Safety functions and systems are installed to protect people, the environment and for asset protection. A safety function should only activate when a dangerous situation occurs. A safety function that activates without the presence of a dangerous situation (e.g., due to an internal failure) causes economic loss. The spurious trip level concept represents the probability that safety function causes a spurious (unscheduled) trip.

The STL is a metric that is used to specify the performance level of a safety function in terms of the spurious trips it potentially causes. Typical safety systems that benefit from an STL level are defined in standards like IEC 61508 [1] IEC 61511, [2] IEC 62061, [3] ISA S84, [4] EN 50204 [5] and so on. An STL provides end-users of safety functions with a measurable attribute that helps them define the desired availability of their safety functions. An STL can be specified for a complete safety loop or for individual devices.

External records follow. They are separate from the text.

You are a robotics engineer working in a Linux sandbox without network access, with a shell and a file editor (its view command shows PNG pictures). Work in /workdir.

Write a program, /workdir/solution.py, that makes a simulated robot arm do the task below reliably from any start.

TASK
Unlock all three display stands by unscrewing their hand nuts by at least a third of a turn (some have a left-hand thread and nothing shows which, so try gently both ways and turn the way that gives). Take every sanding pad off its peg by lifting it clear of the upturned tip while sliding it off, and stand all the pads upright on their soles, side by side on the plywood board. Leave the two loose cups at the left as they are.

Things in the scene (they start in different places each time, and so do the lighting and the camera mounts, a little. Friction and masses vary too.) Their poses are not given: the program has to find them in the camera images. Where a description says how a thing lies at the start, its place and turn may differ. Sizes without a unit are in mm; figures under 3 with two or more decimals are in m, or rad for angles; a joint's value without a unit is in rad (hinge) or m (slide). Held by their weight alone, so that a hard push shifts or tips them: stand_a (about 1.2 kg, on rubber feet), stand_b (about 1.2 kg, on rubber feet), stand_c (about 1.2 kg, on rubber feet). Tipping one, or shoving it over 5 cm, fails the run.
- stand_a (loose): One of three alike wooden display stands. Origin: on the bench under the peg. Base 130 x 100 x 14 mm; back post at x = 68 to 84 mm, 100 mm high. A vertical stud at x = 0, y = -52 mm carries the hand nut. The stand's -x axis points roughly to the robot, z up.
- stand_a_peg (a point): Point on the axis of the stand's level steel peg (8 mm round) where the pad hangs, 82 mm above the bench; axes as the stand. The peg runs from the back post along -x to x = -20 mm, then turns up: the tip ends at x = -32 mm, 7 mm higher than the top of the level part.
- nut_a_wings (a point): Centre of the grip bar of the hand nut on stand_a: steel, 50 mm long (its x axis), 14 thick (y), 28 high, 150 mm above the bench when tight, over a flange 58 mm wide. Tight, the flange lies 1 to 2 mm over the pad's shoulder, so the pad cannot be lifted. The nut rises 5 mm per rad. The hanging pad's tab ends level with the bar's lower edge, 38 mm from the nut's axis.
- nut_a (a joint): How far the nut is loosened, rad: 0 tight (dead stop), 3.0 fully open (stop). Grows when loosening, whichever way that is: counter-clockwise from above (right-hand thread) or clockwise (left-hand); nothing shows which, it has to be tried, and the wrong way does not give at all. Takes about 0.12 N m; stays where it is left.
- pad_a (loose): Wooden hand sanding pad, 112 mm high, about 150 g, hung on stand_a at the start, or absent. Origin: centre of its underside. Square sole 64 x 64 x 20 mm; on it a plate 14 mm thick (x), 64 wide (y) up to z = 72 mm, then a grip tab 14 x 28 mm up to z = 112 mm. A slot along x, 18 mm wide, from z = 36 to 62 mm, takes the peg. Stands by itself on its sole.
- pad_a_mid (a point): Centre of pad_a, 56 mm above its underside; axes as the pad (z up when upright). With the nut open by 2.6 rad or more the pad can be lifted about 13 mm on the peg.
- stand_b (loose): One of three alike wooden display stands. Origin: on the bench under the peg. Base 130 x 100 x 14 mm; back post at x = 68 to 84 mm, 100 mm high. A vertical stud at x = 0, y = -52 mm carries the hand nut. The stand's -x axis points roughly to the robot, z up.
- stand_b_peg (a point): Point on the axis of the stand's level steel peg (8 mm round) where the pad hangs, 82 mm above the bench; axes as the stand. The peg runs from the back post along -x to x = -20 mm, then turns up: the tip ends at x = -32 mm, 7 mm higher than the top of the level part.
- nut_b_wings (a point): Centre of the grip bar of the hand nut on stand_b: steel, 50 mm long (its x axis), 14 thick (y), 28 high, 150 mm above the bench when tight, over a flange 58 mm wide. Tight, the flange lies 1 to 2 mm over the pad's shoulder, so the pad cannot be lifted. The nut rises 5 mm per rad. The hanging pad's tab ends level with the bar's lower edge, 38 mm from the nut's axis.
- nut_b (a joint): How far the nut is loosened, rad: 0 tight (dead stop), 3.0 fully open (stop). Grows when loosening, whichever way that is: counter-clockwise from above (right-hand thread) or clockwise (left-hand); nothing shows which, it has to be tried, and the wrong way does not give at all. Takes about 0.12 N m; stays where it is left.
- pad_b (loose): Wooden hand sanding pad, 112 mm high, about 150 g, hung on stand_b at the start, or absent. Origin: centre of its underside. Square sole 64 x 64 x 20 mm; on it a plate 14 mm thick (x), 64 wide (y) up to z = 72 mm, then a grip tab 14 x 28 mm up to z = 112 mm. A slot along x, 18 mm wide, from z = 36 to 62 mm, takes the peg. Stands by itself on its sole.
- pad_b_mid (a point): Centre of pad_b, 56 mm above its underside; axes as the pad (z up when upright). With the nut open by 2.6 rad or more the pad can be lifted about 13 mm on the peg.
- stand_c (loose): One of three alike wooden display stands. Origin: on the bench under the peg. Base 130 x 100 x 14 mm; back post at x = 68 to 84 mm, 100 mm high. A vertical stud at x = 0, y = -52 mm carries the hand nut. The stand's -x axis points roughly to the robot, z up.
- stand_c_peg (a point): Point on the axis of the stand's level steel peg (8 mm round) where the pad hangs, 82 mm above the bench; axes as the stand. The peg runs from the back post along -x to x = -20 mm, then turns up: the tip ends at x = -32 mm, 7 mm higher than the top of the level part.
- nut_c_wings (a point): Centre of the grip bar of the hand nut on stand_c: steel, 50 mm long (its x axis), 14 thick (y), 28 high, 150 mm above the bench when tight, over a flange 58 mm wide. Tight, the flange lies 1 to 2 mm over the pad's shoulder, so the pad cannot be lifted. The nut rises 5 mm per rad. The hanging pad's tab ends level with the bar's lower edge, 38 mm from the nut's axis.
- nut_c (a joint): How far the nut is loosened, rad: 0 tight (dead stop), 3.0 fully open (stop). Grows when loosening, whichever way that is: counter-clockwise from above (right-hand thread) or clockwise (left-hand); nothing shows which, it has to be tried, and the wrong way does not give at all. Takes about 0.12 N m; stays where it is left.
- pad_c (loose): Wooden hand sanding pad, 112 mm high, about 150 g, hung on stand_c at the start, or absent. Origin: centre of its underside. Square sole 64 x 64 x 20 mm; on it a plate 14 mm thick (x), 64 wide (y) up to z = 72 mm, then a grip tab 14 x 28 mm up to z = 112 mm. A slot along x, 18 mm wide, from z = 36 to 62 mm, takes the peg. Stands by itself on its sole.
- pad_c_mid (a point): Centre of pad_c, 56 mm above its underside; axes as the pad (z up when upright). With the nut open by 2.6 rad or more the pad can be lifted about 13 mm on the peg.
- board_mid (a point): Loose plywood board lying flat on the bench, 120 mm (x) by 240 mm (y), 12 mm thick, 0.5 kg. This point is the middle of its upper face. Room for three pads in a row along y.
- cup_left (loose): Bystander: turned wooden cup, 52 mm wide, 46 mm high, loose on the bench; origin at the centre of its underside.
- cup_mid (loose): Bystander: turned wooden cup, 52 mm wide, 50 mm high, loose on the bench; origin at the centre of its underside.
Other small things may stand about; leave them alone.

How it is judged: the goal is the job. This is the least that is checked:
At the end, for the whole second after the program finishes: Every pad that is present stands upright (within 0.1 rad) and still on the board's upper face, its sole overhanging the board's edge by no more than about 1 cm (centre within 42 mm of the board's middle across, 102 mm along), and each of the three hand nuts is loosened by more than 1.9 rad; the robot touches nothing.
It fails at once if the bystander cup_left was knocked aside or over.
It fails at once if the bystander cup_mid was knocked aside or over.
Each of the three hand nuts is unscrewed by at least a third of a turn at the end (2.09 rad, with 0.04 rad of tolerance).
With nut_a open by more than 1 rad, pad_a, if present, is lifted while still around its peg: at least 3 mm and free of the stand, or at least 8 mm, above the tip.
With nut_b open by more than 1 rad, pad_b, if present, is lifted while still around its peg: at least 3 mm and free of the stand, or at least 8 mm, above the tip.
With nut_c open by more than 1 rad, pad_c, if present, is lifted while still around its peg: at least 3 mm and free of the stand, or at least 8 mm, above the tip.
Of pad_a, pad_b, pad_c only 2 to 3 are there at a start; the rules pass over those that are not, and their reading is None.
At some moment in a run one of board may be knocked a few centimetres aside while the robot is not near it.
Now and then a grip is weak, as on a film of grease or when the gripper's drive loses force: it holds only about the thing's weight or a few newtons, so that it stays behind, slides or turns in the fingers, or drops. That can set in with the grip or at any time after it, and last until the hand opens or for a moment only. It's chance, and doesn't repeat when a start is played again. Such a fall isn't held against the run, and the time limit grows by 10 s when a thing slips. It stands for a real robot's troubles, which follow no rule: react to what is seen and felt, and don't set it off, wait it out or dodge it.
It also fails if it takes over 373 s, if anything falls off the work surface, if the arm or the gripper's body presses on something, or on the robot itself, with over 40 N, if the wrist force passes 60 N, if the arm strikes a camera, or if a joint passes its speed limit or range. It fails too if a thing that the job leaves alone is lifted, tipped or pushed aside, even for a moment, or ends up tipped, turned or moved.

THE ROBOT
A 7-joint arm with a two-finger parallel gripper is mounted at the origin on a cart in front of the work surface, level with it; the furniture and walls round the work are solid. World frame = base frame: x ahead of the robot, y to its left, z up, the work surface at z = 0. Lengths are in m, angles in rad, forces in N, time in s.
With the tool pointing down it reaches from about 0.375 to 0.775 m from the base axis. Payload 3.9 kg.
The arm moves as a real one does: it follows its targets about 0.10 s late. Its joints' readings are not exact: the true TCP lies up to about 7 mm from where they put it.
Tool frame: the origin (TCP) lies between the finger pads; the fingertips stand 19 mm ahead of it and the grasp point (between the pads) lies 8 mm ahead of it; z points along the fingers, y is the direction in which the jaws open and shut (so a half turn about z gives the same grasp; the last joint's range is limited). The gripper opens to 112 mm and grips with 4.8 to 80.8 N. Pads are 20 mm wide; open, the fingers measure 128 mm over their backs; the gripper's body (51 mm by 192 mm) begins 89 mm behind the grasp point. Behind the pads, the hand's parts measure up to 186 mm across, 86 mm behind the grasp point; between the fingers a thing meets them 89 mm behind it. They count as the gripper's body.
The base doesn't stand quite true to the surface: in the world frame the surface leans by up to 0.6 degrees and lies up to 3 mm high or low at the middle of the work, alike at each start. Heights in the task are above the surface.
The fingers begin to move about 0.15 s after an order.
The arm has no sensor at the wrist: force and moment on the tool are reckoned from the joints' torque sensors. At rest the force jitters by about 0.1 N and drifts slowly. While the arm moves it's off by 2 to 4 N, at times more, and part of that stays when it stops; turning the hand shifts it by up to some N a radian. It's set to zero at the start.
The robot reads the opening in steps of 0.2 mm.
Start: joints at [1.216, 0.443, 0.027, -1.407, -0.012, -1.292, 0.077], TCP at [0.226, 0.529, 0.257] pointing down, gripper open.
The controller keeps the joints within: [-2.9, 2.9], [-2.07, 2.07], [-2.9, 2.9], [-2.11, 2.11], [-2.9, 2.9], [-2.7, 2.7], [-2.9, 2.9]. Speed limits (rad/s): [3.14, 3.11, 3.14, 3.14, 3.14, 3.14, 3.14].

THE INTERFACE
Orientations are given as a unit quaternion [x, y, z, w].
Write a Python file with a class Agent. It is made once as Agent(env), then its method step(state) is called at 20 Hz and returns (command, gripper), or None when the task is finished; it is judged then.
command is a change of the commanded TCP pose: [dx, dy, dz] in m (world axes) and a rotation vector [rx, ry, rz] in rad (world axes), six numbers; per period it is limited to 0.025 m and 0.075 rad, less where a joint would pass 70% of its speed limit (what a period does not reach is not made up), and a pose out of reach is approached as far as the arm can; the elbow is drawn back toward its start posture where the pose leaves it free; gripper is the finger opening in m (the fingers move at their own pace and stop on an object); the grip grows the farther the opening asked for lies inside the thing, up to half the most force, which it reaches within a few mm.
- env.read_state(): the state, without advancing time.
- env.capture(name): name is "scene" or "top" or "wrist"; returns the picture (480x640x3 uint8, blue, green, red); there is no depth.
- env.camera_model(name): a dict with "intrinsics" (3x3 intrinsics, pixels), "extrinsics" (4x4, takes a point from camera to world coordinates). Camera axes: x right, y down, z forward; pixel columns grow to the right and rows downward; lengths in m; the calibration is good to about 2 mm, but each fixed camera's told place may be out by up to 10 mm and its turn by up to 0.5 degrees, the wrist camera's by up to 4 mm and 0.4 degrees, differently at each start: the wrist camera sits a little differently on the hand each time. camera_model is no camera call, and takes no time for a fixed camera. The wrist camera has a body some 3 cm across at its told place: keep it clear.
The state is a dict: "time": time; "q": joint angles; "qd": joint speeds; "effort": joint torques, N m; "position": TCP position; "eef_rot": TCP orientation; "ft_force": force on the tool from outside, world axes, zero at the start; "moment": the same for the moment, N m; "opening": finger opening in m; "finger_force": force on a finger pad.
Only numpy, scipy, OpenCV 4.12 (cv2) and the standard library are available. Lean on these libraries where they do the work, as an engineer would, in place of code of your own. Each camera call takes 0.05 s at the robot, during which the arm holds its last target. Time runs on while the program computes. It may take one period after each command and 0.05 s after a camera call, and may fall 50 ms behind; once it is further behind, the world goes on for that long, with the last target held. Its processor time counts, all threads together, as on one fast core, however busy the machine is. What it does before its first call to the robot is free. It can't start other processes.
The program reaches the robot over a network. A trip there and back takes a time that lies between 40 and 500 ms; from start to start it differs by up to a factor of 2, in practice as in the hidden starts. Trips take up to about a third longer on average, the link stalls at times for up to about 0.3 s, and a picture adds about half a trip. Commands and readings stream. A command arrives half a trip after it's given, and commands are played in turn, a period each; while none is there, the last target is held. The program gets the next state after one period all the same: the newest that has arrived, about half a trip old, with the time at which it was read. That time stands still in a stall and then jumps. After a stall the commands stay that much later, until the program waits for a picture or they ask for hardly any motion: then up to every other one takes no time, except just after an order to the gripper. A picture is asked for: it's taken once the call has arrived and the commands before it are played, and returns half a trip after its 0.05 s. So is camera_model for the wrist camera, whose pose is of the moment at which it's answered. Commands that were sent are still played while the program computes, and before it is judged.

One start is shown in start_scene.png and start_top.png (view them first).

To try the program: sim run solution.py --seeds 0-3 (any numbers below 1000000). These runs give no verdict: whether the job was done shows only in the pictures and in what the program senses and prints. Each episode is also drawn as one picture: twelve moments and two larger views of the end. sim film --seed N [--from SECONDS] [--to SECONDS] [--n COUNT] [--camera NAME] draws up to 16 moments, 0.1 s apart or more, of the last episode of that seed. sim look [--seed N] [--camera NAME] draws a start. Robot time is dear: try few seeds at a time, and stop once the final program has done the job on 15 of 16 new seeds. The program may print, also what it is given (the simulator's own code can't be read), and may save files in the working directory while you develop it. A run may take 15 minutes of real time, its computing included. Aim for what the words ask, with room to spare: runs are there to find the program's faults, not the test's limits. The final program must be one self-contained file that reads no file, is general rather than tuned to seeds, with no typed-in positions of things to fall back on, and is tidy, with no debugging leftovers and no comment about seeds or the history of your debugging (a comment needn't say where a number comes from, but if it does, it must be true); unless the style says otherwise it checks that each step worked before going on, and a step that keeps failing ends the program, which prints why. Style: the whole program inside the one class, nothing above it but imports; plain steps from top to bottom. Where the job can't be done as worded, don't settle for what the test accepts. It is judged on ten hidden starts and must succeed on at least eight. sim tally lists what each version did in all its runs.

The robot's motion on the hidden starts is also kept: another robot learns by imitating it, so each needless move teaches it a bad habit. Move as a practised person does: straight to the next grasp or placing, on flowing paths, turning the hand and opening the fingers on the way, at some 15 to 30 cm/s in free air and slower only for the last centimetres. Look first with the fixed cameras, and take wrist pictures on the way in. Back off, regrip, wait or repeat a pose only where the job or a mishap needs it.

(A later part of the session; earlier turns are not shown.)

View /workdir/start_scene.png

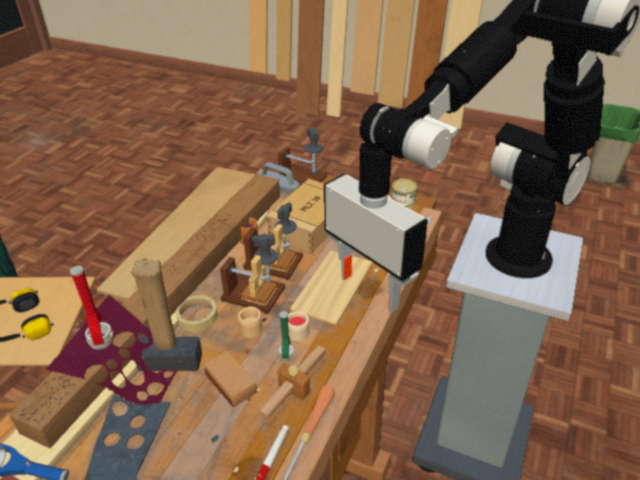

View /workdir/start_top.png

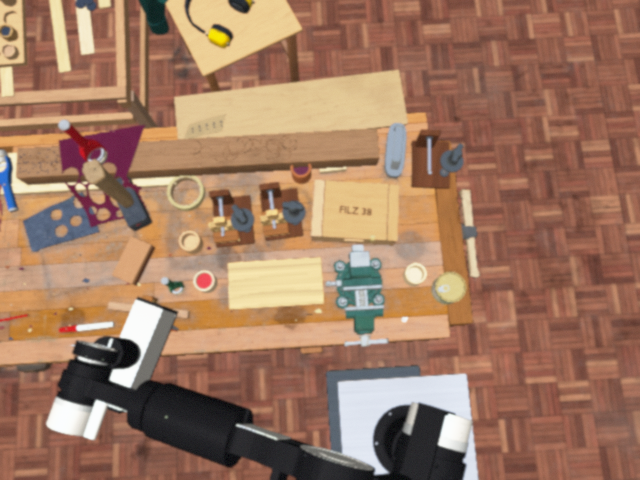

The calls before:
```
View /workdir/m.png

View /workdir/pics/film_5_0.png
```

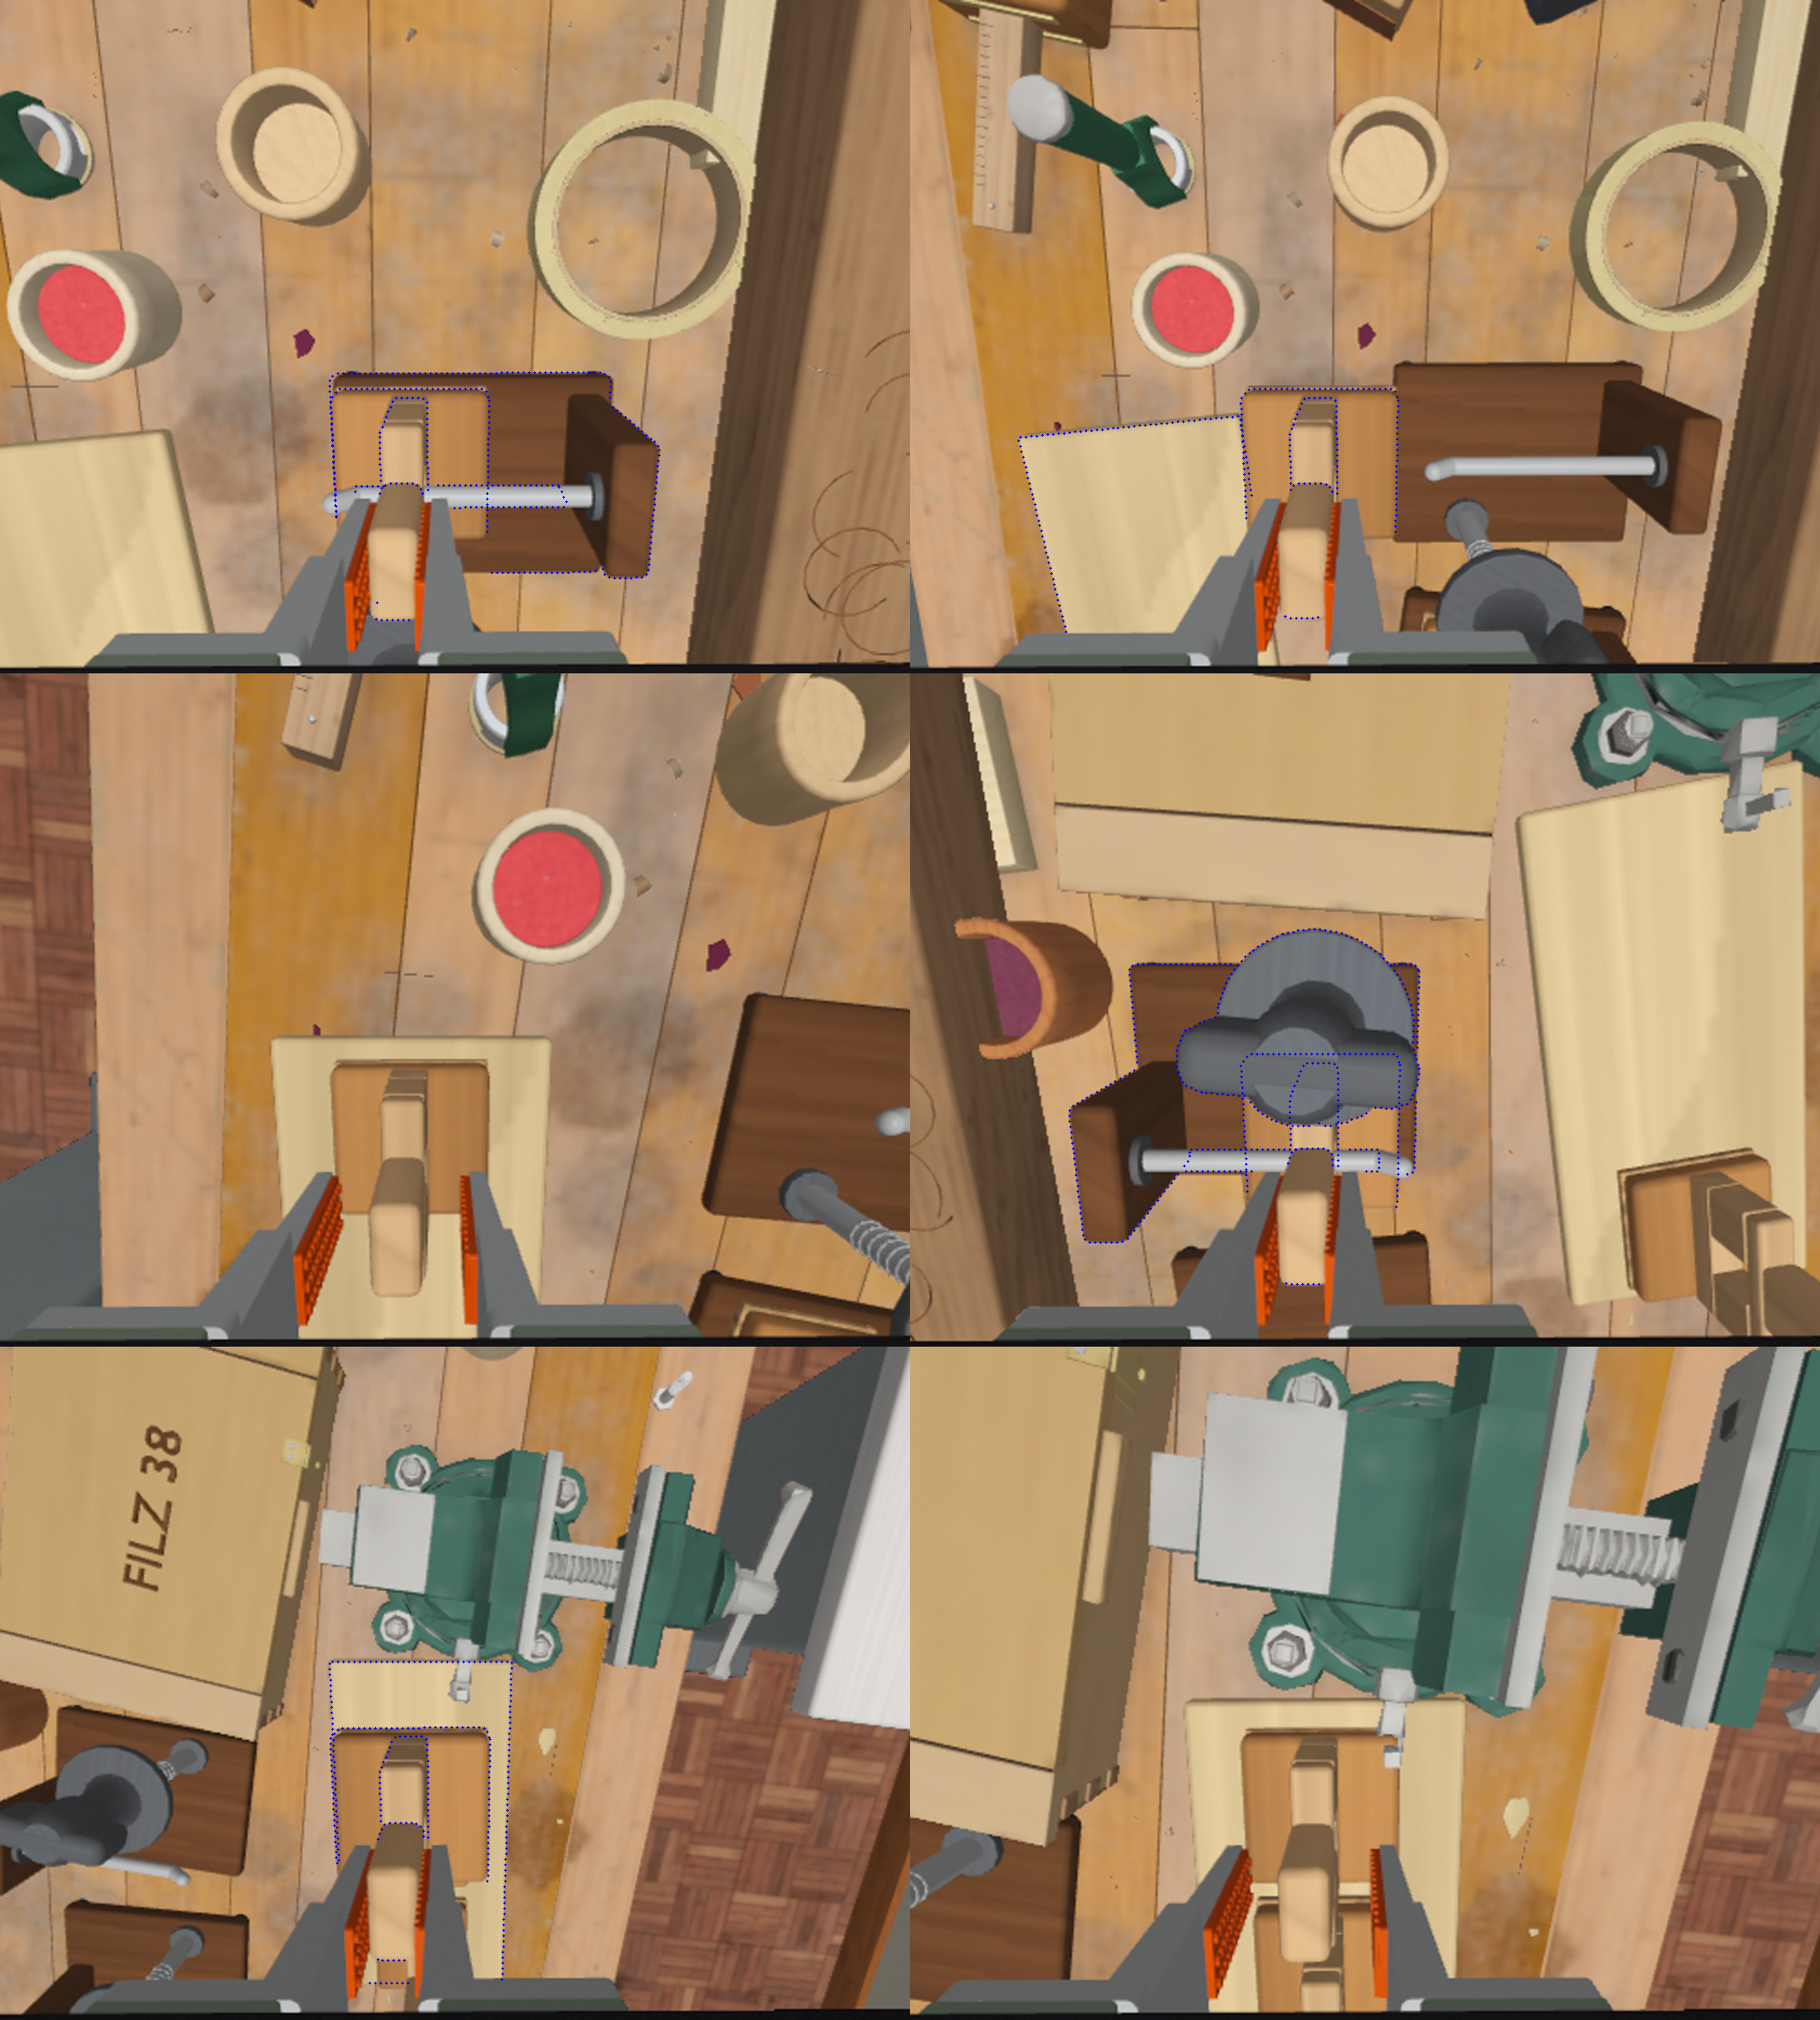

IEC 61508 is an international standard published by the International Electrotechnical Commission consisting of methods on how to apply, design, deploy and maintain automatic protection systems called safety-related systems. It is titled Functional Safety of Electrical/Electronic/Programmable Electronic Safety-related Systems.

IEC standard 61511 is a technical standard which sets out practices in the engineering of systems that ensure the safety of an industrial process through the use of instrumentation. Such systems are referred to as Safety Instrumented Systems. The title of the standard is "Functional safety - Safety instrumented systems for the process industry sector".

For end-users there is always a potential conflict between the cost of safety solutions and the loss of profitability caused by spurious trips of these safety solutions. The STL concept helps the end-users to end this conflict in a way that safety solutions provide both the desired safety and the desired process availability.

STL determination

The spurious trip level represents asset loss due to an internal failure of the safety function. The more financial damage the safety function can cause due to a spurious trip the higher the STL level of the safety function should be. Each company needs to decide for themselves which level of financial loss they can or are willing to take. This actually depends on many different factors including the financial strength of the company, the insurance policy they have, the cost of process shutdown and startup, and so on. All these factors are unique to each company. The table below shows an example of how a company can calibrate its spurious trip levels.

STLDescription
6Spurious trip costs between 20M and 50M EUR
5Spurious trip costs between 10M and 20M EUR
4Spurious trip costs between 5M and 10M EUR
3Spurious trip costs between 1M and 5M EUR
2Spurious trip costs between 500k and 1M EUR
1Spurious trip costs between 100k and 500k EUR
NoneSpurious trip costs between 0 and 100k EUR

STL levels

The STL level achieved by a safety function is determined by the probability of fail safe (PFS) of this safety function. The PFS value is determined by internal failures of the safety system that cause the safety function to be executed without a demand from the process. The table below demonstrates the PFS value and spurious trip reduction values of each STL level.

STL levelPFSavgSTR
X≥10−(X+1) to <10−X10X
.........
5≥10−6 to <10−5100000
4≥10−5 to <10−410000
3≥10−4 to <10−31000
2≥10−3 to <10−2100
1≥10−2 to <10−110

STL vs SIL

Today standards only define the safety integrity level (SIL) for safety functions. Standards do not define STL levels because they do in first instance not represent safety but economic loss. Despite this the STL is also a safety attribute, specially for safety functions in the process, oil & gas, chemical and nuclear industry. In those industries an undesired shutdown of the process leads to dangerous situation as the plant needs to be started up again. Startup and shutdown of a process plant are considered the two most dangerous operational modes of the plant and should be limited to the absolute minimum.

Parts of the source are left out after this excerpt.